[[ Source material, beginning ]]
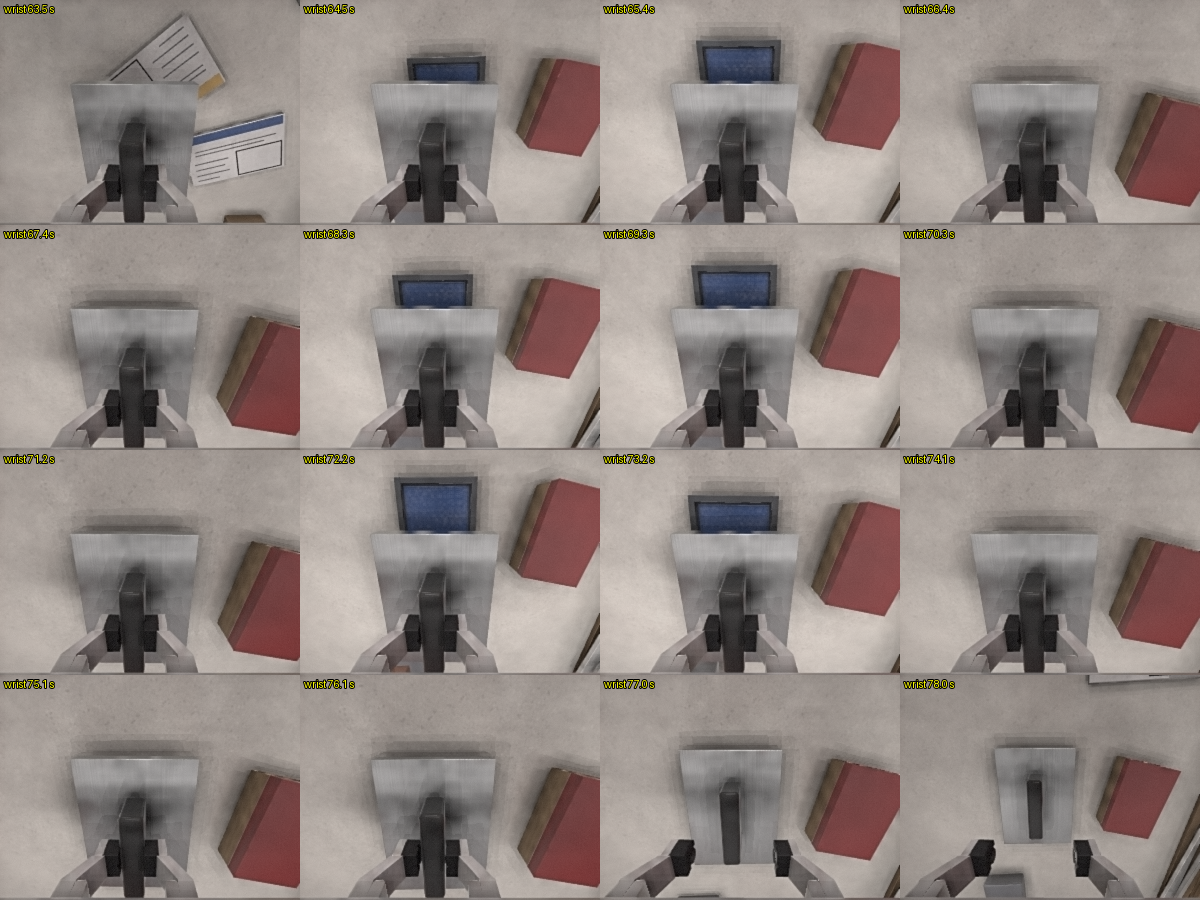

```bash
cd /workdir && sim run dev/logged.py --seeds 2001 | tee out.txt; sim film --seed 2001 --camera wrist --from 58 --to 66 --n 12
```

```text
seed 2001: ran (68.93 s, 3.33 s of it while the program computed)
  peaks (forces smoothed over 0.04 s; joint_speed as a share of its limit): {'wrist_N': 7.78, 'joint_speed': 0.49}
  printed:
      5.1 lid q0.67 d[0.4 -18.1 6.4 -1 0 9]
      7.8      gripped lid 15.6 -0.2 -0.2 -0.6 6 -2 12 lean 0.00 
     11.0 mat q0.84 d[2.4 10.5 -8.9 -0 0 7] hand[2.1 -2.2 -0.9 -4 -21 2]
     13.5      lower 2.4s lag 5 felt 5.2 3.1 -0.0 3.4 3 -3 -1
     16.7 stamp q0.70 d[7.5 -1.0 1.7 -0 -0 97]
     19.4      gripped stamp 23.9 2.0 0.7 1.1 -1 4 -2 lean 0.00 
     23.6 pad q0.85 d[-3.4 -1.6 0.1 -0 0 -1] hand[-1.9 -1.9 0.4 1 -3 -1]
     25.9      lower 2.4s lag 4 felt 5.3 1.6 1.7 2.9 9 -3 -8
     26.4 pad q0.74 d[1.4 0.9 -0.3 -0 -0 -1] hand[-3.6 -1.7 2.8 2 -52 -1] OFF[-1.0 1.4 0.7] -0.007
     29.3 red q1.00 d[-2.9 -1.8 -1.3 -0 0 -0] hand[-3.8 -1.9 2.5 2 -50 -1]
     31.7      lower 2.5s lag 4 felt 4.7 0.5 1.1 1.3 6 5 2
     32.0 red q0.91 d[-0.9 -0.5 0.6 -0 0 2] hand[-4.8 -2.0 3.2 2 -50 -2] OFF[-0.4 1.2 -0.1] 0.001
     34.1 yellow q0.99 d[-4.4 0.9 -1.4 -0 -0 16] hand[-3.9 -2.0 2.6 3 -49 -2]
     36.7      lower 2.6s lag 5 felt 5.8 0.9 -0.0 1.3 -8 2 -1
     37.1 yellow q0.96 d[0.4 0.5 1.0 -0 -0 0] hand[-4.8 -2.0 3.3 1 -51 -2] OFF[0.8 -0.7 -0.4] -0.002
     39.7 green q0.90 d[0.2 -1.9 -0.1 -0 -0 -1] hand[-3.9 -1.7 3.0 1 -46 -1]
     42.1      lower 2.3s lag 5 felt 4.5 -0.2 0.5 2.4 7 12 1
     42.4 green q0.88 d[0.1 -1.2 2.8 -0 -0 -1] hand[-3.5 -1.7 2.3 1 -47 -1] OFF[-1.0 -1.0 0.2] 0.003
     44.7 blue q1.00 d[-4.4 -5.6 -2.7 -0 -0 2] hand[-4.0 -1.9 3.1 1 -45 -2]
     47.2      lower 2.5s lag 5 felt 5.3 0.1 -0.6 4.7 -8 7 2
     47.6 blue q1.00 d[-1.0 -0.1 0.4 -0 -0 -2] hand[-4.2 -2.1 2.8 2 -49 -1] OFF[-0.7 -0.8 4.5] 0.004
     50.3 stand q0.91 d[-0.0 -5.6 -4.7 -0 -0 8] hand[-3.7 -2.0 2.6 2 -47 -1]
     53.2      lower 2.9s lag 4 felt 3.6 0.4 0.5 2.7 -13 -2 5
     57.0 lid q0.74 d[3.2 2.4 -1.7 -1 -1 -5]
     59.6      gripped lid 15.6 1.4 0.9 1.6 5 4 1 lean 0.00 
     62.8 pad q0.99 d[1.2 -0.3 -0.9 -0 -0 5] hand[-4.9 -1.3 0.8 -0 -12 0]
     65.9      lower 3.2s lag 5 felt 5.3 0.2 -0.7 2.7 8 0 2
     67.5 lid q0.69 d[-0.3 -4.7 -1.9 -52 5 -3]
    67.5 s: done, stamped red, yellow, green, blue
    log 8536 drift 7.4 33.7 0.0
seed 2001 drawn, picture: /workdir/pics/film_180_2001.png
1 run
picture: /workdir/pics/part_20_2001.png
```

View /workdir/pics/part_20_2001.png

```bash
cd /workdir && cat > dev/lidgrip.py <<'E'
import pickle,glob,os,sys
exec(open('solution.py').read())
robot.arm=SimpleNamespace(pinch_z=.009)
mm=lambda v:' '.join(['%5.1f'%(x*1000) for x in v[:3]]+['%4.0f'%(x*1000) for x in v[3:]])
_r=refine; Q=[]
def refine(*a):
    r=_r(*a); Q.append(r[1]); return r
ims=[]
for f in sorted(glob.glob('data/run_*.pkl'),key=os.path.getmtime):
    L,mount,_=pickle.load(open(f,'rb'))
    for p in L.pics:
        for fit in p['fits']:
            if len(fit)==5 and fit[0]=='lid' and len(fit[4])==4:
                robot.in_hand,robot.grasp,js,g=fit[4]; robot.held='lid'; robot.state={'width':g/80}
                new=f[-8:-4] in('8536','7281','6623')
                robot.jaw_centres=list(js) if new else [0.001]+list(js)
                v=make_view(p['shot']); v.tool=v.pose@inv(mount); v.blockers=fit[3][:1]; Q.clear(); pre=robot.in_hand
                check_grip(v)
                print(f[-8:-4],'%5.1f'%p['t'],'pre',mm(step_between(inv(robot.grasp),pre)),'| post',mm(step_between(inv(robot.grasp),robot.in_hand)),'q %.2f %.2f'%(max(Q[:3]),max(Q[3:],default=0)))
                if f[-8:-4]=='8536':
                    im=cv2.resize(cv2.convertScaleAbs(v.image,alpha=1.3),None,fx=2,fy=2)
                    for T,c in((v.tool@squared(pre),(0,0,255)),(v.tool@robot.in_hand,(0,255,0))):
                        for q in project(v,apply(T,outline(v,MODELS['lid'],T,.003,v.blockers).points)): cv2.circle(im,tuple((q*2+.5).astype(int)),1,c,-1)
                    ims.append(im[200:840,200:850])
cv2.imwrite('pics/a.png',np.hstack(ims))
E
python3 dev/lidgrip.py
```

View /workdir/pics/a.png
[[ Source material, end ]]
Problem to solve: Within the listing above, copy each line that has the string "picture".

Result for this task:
seed 2001 drawn, picture: /workdir/pics/film_180_2001.png
picture: /workdir/pics/part_20_2001.png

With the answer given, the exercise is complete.